Occupy

Noam Chomsky is no doubt the most famous left-wing academic in North America–perhaps, in the English-speaking world–and also surely one of the most unusual. For his politics seem, at least at first glance, to have little to do with his academic work. He is, in other words, a “left-wing academic” in a very different way than (say) Eric Hobsbawm, Fredric Jameson, Ernest Mandel, or Howard Zinn, or whoever else may have been claimants to this title over the years. Hobsbawm, for instance, was a historian whose writings on History were infused with and informed his commitment to laying bare the working of Capital and the progress of global class struggle. Chomsky, by contrast, is a Linguist whose academic work has little obvious bearing on his political commitments. He is a left-wing academic in the way in which one might be a left-wing electrician or postal worker. He does his politics on the side. He is, in short, more activist than theorist or researcher.

Chomsky, Occupy

At the same time, there is no doubt that Chomsky benefits from his academic prestige and pedigree. His short book, Occupy, is less a monograph than a collection of speeches and interviews, in which he is frequently addressed as “Professor Chomsky,” with all the dignity and weight that such an appellation confers. At one point, someone even calls him “Sir” (43). So much for the egalitarianism for which Chomsky himself otherwise advocates! Yet to be fair, he is keen to play down any heroic role for himself, and quick to point to other academics (in this book, above all the University of Maryland political economist Gar Alperovitz), whose work he champions and recommends. Indeed, Chomsky would surely be the first to note that there is little particularly original in his contribution to political debate–even his best-known popular book, Manufacturing Consent was co-written by the economic historian and media analyst Edward Herman–and that his role is more as a conduit and synthesizer of the ideas of others. And in this work of relaying and popularizing what others have done, he happily turns to his advantage the renown he has gained as Institute Professor (now Emeritus) at the Massachusetts Institute of Technology.

As such it is perhaps unsurprising that, for all his reputation as a radical, Chomsky takes positions that are remarkably pragmatic. He recognizes his own limits, as well as those of the causes he supports. Of the “Occupy” movement, for instance, he has little time for the notion that it is a “precursor to revolution” (58). He argues, instead, that “to have a revolution–a meaningful one–you need a substantial majority of the population who recognize or believe that further reform is not possible within the institutional framework that exists. And there is nothing like that here, not even remotely” (59). And for all his critiques of the established political process, not least what passes for democracy in the USA, let along the party that calls itself “Democratic,” he has hardly insists on ideological purity. Several times, for example, he points approvingly to the Spanish worker-run conglomerate Mondragón, while noting that “of course, it’s part of an international capitalist economy which means that you can argue the ethics of it, since they do things like exploit labour abroad and so on” (166). But it’s clear that Chomsky himself, for now at least, has no interest in “argu[ing] the ethics.” The point is that it’s a step in the right direction.
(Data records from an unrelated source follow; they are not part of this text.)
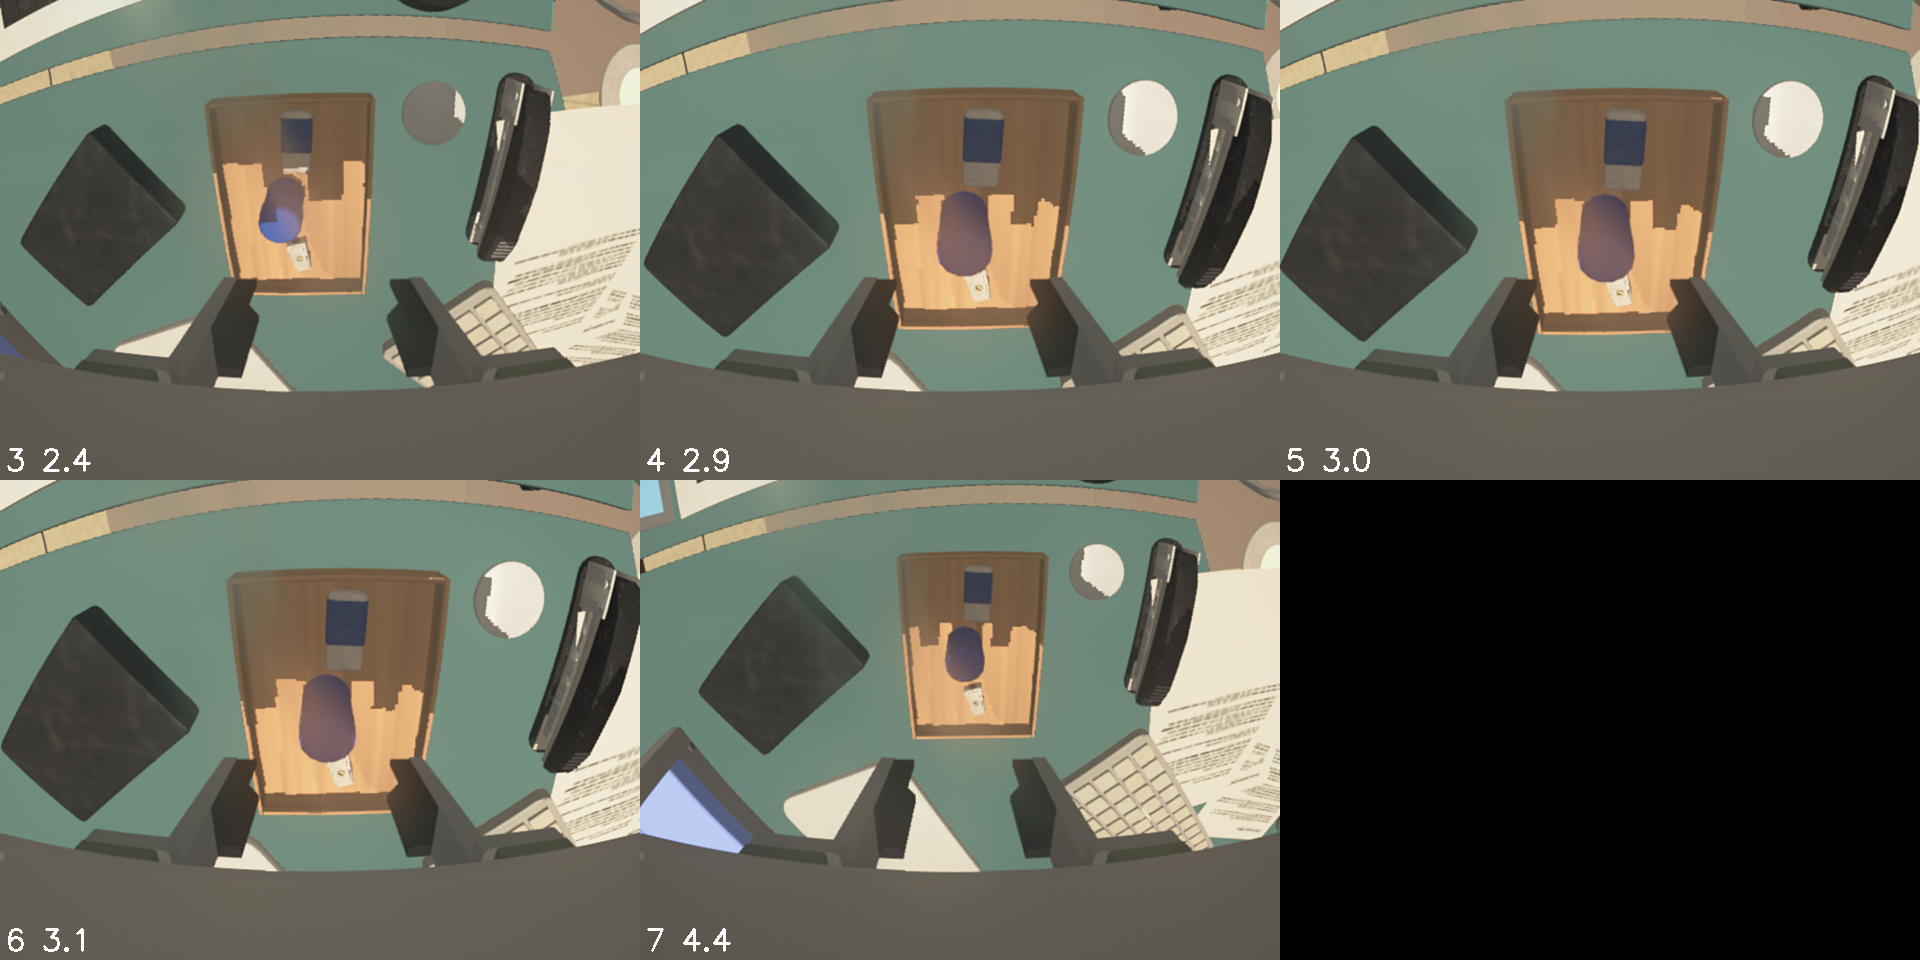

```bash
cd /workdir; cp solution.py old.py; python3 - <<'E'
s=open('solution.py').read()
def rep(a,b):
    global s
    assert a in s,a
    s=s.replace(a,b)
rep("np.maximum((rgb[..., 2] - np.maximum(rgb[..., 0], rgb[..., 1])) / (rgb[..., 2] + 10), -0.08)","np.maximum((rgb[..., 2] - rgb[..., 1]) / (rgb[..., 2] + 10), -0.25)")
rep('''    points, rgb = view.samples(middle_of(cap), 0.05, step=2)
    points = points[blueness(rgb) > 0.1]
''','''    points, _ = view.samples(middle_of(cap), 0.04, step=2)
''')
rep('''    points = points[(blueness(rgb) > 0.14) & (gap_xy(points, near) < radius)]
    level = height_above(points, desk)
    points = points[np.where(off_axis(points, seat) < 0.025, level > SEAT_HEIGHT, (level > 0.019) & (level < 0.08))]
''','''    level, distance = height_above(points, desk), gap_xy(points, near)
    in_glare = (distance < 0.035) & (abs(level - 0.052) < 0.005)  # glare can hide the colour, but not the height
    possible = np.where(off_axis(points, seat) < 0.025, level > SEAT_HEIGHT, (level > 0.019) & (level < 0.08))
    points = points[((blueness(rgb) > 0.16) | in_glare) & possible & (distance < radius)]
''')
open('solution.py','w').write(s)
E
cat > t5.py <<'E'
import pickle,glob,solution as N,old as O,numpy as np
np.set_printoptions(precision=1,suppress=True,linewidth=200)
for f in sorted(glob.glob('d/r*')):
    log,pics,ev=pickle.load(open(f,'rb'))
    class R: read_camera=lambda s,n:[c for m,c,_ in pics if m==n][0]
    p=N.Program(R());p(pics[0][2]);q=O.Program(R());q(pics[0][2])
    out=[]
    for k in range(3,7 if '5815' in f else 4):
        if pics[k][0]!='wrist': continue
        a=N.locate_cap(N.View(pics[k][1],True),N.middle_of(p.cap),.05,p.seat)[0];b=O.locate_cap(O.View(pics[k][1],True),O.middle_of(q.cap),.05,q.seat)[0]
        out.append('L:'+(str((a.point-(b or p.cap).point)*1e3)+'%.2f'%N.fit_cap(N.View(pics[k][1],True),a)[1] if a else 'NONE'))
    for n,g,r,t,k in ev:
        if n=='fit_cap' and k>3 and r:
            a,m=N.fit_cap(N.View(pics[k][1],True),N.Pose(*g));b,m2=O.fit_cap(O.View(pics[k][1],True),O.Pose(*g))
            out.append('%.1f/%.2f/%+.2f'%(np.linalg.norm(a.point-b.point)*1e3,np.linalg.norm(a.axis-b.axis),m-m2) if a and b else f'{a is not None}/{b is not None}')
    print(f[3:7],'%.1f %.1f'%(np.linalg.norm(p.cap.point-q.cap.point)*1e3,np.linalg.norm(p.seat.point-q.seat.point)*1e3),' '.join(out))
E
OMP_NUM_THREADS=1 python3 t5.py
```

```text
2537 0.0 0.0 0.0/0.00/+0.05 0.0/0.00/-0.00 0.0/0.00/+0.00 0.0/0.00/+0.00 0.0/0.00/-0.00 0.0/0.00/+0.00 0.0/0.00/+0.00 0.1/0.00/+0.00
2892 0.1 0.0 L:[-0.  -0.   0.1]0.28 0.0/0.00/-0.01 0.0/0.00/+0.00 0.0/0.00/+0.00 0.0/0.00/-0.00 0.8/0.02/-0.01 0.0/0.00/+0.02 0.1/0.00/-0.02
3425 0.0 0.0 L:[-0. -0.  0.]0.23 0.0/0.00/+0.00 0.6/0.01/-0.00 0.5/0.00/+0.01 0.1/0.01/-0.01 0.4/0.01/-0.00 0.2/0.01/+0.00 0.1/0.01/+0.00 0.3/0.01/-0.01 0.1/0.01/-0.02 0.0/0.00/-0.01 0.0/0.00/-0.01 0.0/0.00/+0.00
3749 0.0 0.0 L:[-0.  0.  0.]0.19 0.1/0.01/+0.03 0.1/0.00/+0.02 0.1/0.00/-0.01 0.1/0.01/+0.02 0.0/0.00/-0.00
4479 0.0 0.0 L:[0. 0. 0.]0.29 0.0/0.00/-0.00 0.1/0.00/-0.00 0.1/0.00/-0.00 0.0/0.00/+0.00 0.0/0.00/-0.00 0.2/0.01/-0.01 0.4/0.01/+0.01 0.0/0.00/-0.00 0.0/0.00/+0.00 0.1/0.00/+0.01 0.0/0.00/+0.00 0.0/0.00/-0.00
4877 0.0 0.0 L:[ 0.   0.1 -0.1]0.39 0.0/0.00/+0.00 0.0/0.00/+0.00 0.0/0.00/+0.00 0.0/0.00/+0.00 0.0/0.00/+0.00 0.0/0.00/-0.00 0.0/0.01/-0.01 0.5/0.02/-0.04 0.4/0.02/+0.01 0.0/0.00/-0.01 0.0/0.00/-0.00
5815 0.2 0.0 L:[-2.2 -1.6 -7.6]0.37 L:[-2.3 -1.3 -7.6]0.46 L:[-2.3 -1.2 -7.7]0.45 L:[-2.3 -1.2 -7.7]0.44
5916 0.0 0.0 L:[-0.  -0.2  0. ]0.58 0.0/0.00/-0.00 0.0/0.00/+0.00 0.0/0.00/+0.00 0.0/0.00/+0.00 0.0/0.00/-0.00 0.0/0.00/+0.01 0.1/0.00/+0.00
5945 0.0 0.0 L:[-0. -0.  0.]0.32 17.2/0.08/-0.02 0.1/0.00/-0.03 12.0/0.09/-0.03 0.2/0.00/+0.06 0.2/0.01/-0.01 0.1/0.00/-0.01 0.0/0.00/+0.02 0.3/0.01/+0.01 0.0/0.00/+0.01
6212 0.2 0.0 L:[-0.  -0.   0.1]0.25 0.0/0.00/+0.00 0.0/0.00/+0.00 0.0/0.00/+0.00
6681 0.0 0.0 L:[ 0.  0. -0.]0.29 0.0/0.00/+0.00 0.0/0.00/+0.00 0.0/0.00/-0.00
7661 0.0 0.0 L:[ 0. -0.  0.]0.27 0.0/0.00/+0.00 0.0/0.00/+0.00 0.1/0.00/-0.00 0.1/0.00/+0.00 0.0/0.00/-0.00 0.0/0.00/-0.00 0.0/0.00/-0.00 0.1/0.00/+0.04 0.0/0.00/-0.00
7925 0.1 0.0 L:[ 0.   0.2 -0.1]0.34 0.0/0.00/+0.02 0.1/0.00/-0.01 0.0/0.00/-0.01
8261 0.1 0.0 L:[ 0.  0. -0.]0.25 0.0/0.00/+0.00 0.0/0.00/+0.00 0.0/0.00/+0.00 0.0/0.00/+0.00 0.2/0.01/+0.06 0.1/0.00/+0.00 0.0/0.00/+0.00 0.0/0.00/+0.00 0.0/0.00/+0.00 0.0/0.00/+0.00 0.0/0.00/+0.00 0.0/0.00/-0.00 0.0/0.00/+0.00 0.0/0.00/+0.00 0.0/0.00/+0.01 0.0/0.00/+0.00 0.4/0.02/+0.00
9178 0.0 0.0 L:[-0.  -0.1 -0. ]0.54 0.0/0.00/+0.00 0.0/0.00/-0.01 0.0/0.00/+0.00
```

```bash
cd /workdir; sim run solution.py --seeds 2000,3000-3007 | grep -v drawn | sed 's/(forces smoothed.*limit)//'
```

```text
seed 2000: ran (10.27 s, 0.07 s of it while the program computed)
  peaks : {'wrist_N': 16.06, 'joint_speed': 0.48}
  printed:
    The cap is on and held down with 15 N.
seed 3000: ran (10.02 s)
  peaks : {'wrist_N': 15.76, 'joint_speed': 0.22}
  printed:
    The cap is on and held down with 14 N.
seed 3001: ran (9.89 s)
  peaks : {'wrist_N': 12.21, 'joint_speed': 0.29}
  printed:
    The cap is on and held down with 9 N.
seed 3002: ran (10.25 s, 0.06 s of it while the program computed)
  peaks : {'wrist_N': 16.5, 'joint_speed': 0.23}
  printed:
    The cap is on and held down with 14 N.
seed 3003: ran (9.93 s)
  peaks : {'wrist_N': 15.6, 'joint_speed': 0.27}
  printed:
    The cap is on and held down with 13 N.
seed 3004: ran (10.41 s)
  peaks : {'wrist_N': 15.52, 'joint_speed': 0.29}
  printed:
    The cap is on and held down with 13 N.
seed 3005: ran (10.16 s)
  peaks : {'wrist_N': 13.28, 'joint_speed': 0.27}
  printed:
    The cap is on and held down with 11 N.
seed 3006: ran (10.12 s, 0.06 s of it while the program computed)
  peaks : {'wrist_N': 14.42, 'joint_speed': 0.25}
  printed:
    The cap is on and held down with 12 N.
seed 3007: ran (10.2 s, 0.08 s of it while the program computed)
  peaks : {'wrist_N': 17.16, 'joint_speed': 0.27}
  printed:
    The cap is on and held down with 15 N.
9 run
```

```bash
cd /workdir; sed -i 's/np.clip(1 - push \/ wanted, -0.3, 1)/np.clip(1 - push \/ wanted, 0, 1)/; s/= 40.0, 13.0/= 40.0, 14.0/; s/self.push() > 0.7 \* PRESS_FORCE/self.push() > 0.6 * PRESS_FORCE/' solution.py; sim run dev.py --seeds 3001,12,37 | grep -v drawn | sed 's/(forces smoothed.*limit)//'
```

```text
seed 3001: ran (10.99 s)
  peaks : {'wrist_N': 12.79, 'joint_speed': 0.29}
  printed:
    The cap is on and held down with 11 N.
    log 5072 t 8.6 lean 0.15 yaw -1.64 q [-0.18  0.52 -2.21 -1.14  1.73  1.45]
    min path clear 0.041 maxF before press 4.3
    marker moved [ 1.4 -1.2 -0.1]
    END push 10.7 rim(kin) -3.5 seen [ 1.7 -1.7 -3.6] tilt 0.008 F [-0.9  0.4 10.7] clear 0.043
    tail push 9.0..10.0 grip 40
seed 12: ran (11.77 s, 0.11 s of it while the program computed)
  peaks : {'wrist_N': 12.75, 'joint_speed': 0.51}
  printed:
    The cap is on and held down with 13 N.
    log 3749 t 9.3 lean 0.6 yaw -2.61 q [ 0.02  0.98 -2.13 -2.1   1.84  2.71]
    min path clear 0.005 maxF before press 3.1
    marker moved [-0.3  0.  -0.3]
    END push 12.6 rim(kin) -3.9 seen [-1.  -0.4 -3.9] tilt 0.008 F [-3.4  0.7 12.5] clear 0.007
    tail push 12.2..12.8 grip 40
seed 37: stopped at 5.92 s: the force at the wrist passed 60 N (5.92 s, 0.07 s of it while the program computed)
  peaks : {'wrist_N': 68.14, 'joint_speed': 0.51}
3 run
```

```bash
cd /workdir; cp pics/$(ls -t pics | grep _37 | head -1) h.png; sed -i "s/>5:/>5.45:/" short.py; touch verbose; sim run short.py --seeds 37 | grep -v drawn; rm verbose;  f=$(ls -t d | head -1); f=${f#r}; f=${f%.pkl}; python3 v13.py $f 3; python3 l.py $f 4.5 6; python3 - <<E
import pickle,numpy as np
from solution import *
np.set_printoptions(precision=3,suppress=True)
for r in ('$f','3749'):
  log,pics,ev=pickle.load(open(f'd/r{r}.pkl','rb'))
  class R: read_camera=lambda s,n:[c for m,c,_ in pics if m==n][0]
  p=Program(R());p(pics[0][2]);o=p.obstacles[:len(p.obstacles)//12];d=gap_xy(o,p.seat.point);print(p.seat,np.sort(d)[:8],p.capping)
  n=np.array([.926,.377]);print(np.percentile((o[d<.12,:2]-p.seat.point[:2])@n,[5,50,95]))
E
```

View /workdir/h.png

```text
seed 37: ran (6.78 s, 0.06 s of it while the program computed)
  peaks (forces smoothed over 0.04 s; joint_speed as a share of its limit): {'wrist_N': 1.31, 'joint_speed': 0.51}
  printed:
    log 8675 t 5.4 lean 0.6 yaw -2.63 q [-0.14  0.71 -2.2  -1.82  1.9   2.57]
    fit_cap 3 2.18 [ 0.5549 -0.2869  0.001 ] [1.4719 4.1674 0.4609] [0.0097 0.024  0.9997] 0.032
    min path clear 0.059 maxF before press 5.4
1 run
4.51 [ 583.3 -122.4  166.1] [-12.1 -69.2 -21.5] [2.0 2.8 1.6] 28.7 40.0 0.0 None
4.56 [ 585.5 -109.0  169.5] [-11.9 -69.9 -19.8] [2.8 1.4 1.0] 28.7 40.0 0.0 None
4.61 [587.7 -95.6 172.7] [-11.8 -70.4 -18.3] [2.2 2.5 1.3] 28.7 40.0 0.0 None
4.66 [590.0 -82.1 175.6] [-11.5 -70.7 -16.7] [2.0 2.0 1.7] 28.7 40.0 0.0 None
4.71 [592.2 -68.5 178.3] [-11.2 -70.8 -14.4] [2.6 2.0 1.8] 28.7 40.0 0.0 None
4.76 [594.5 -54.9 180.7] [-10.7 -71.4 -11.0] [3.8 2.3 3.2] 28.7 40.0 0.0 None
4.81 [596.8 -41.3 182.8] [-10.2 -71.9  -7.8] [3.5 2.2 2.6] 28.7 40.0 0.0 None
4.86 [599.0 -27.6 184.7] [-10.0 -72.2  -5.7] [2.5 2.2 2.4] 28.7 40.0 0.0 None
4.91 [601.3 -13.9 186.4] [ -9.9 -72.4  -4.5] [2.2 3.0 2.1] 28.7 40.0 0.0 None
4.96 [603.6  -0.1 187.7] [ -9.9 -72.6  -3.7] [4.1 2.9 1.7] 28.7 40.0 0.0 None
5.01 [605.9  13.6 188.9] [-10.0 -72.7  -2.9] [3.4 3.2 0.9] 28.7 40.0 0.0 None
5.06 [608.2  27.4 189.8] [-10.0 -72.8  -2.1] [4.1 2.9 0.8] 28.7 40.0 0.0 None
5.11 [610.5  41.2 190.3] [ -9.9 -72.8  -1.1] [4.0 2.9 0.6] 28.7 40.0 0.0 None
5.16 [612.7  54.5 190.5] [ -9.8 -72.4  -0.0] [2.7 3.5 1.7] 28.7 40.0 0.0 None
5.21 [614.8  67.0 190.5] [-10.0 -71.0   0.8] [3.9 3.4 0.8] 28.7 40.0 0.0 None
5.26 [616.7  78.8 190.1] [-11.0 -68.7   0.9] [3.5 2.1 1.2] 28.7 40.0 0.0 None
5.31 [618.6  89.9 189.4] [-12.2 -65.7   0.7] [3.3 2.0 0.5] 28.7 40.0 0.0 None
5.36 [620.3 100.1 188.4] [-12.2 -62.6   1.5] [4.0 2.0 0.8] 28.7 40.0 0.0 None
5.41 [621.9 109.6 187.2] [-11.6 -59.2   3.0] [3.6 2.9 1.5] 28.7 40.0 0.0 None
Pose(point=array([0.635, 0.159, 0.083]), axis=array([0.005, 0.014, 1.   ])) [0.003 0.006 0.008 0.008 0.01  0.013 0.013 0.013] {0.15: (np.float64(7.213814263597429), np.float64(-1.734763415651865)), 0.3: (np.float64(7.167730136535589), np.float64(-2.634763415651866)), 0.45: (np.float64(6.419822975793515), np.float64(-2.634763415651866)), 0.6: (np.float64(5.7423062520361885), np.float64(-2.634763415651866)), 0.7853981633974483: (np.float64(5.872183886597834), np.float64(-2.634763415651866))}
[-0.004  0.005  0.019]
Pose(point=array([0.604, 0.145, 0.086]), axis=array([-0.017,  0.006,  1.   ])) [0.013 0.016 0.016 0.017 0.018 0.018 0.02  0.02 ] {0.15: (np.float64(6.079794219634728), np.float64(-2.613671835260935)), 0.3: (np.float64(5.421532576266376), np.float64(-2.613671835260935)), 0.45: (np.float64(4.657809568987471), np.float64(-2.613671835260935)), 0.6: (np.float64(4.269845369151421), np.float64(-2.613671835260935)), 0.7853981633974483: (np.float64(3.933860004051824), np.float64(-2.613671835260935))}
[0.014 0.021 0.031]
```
This surely also explains Chomsky’s celebrated anarchism. More precisely, this is a rejection of Marxism. About Anarchism itself he has very little to say beyond the notion that it “has a very broad back. You can find all kinds of things in the anarchist movements” (64). But fundamentally, and despite being a thinker of systems (if not always in the most effective or interesting ways), and even despite his reiterated emphasis on the centrality of the Labour Movement to any wholesale change, his stress is always less on systematic transformation–on revolution, in other words–than on building connections and improving social relations, if in a piecemeal way. This is what he repeatedly singles out for praise from the Occupy movement: “the bonds and associations being formed” (74). And it’s perhaps no wonder that Chomsky sees this as a welcome change from the stress elsewhere on the potential powers of social media, which he sees as “very superficial” (117). By contrast, “one of the main contributions of Occupy [. . .] was that it brought people together in face-to-face contact. People were actually working together to do something in common, with mutual support, with solidarity, and that’s something that’s pretty much missing in this society” (117).
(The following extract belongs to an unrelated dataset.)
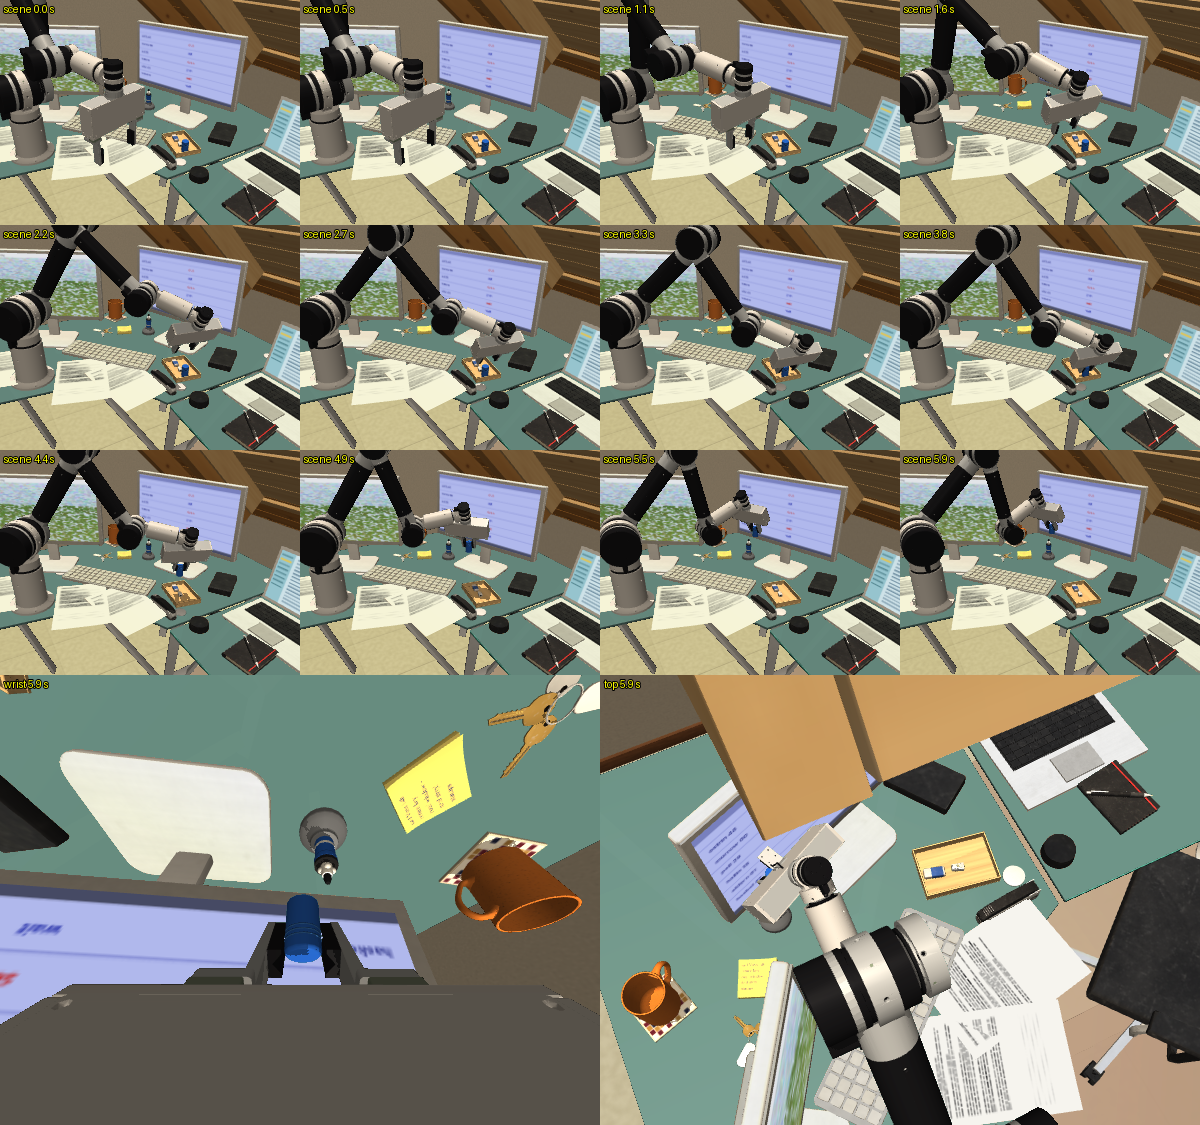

Ultimately, then, there’s something strangely conservative in this firebrand of the Left. He ends up sounding oddly like someone like Robert Putnam, whose celebrated Bowling Alone was fuelled largely by nostalgia for a postwar heyday of so-called “civil society” in which people were supposedly much more involved in (what were then often highly segregated) religious groups, volunteer organizations, sports leagues, and the like. Chomsky doesn’t have the same affection for the 1950s–for him it was when, with the onset of the Cold War and the growth of the military industrial complex, everything started going downhill–but there is enough similarity between the twin critiques of contemporary atomization and social anomie to give us pause. And so perhaps Chomsky’s linguistic postulates, which propose a “universal grammar” common to all human language, have more relevance to his political stances than one might imagine. Is he not, after all, imagining a world before Babel, before the mythic division of mankind into mutually incomprehensible and uncomprehending language-based groups?